Seena lost both of his parents in the tragedy. Seena’s brother drowned that day as well. His father’s body was fished out of the waters. His mother was never found. Seena spends every day staring and waiting for new boats to arrive, for his mother to arrive. At the funeral, Seena said, “Leave me alone. I just want to go to my father. I just want to see him, I just want to see him.” According to one cousin, he wanted to be “buried with his father”.

Seena is nine years old. He has cousins, aunts and uncles, who live in Sydney. They have begged the State to let the child stay in Sydney, where he has an extended family network, where there are mental health providers ready to attend to him. “We are more than happy to take responsibility for him,” his cousin explains.

They are more than happy to take responsibility.

The State however is not happy to take responsibility for this nine year old child.
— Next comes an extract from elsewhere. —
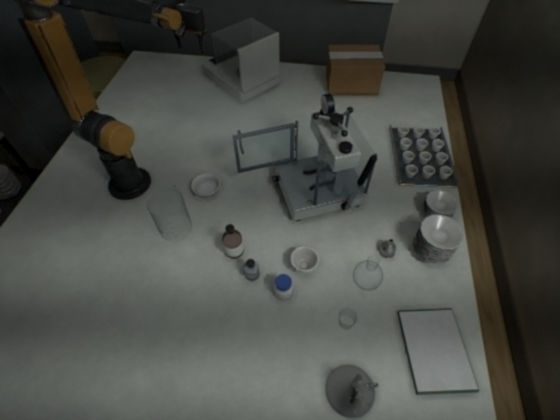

The State initially planned to ship him back, with the others, back to Christmas Island, back to isolation, back to desolation, back to endless and daily waiting for his mother to arrive. If Seena is returned to Christmas Island, who will take care of him? His aunt, who is also a prisoner there. His aunt, who is in even worse psychological condition than he is.

Tonight, Seena is at Villawood Immigrant Detention Centre, outside of Sydney, … again. Seena spent the day before his father’s funeral in Villawood. When ten relatives came to see him, his spirits lifted. Seena is a nine-year old child. Of course, seeing his relatives cheered him up.

Seena is meant to be flown back to Christmas Island tomorrow, Thursday, morning. Perhaps he has been, perhaps not. The State now says it will consider the family’s request.

What does it take for the nation-State to be happy, more than happy, to take responsibility for the children in its midst?

Article 37 of the United Nations Convention on the Rights of the Child reads, in part:

“No child shall be subjected to torture or other cruel, inhuman or degrading treatment or punishment….Every child deprived of liberty shall be treated with humanity and respect for the inherent dignity of the human person, and in a manner which takes into account the needs of persons of his or her age.”

Australia ratified that ConventIon in December 1990, twenty years almost to the day of Seena losing his family and being sent to Christmas Island. More countries have ratified the Convention than any other human rights treaty in history. If there is anything like a global consensus, it is the United Nations Convention on the Rights of the Child.

And yet … protecting, securing and sustaining the rights of the child and the rights of children is viewed as a bureaucratic obligation. Which nation-State is more than happy to take responsibility for the child?

Seena is nine years old. Seenah haunts Australia. The orphan children of asylum seekers haunt the world.